Did you, or do you still, get the sense that investing falls into the “don’t try this at home” category? Much like running with scissors, it can only go badly, right? You might worry — you’re frequently even urged to worry — that you’ll lose everything. When the well-being of yourself and your family’s financial well-being is at stake, something you’ve spent decades ensuring, it’s little wonder we occasionally endure sleepless nights. This is the reason individual investors are easy prey for doom harbingers.
Experts claim to be able to predict the next market crash, and there’s always someone who called the last one right, to the very second and to the last penny! But I’d bet that person they couldn’t do it again. The secret is this: markets are volatile, and they crash pretty often. I could say the market is going to crash tomorrow, and if it did, it wouldn’t make me a prophet.
Historical data reveals share prices will fall 10% at least once in a given year, while every couple of years the market declines 20%, and in your lifetime you’re likely to see a 50% drop once or twice. If you’re not comfortable with this, then you probably shouldn’t be investing. That’s the main reason, in fact, why most people aren’t investors. Conversely, it’s for the exact same reason that investors end up wealthier than most people: the riskier an asset, the greater return you can expect.
When shouldn’t you invest?
The last market crash was five years ago. Since then the FTSE 100 (FTSEINDICES: ^FTSE) has risen by an average of 12% a year, which means that if you invested £100 a month in 2009 and your returns mirrored the blue-chip index, you’d now be sitting on £8,000.

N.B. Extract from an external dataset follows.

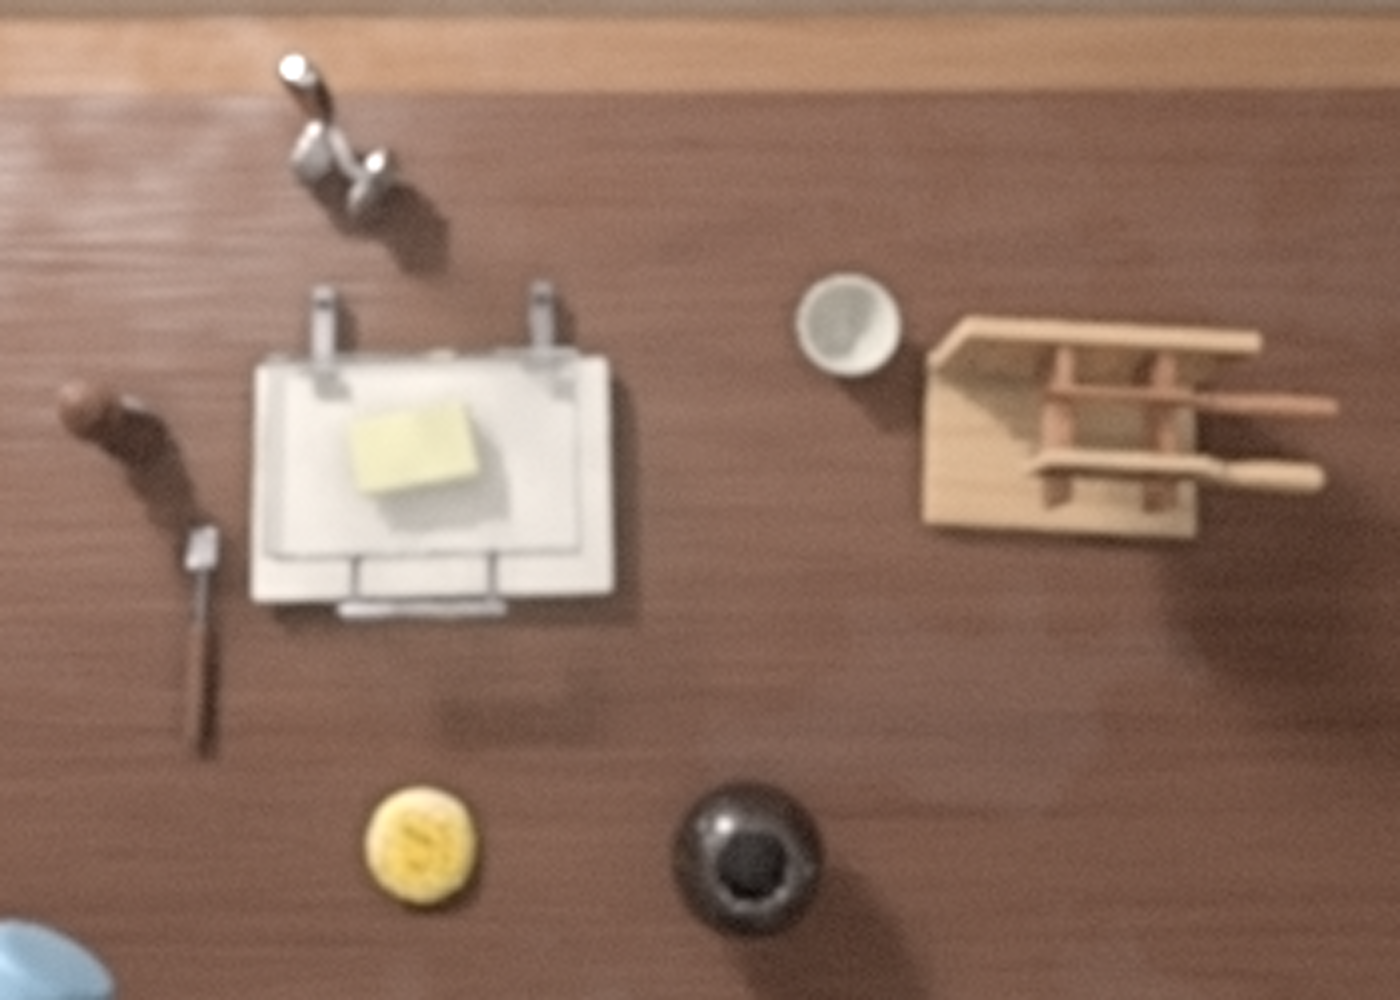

We can extrapolate this further. Since the FTSE’s inception 30 years ago the market has returned 17% a year on average. If you started investing £100 a month in 1984, and again if your returns mirrored the index, you’ be a £1.1m richer now. A millionaire, just for being slightly bolder than most.

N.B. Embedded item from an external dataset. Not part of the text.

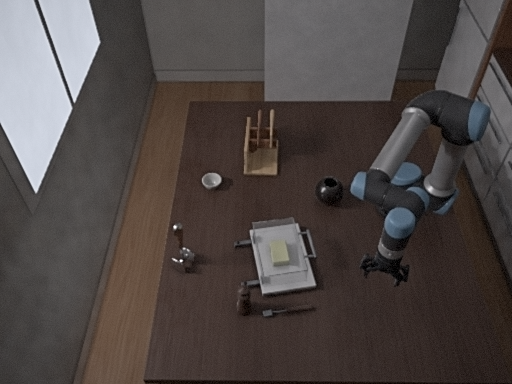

So, say I did claim the market was going to crash tomorrow and — what do you know? — there’s a crash! As we’ve seen, if your approach is ‘long term’ enough, then the market doesn’t move down so much as sideways. The trend is always up, and if you keep investing, even when the market is down, you’re more likely to have better returns than if you don’t. Stick at it for the long haul — even at the lowest point, the next bull market is just around the corner.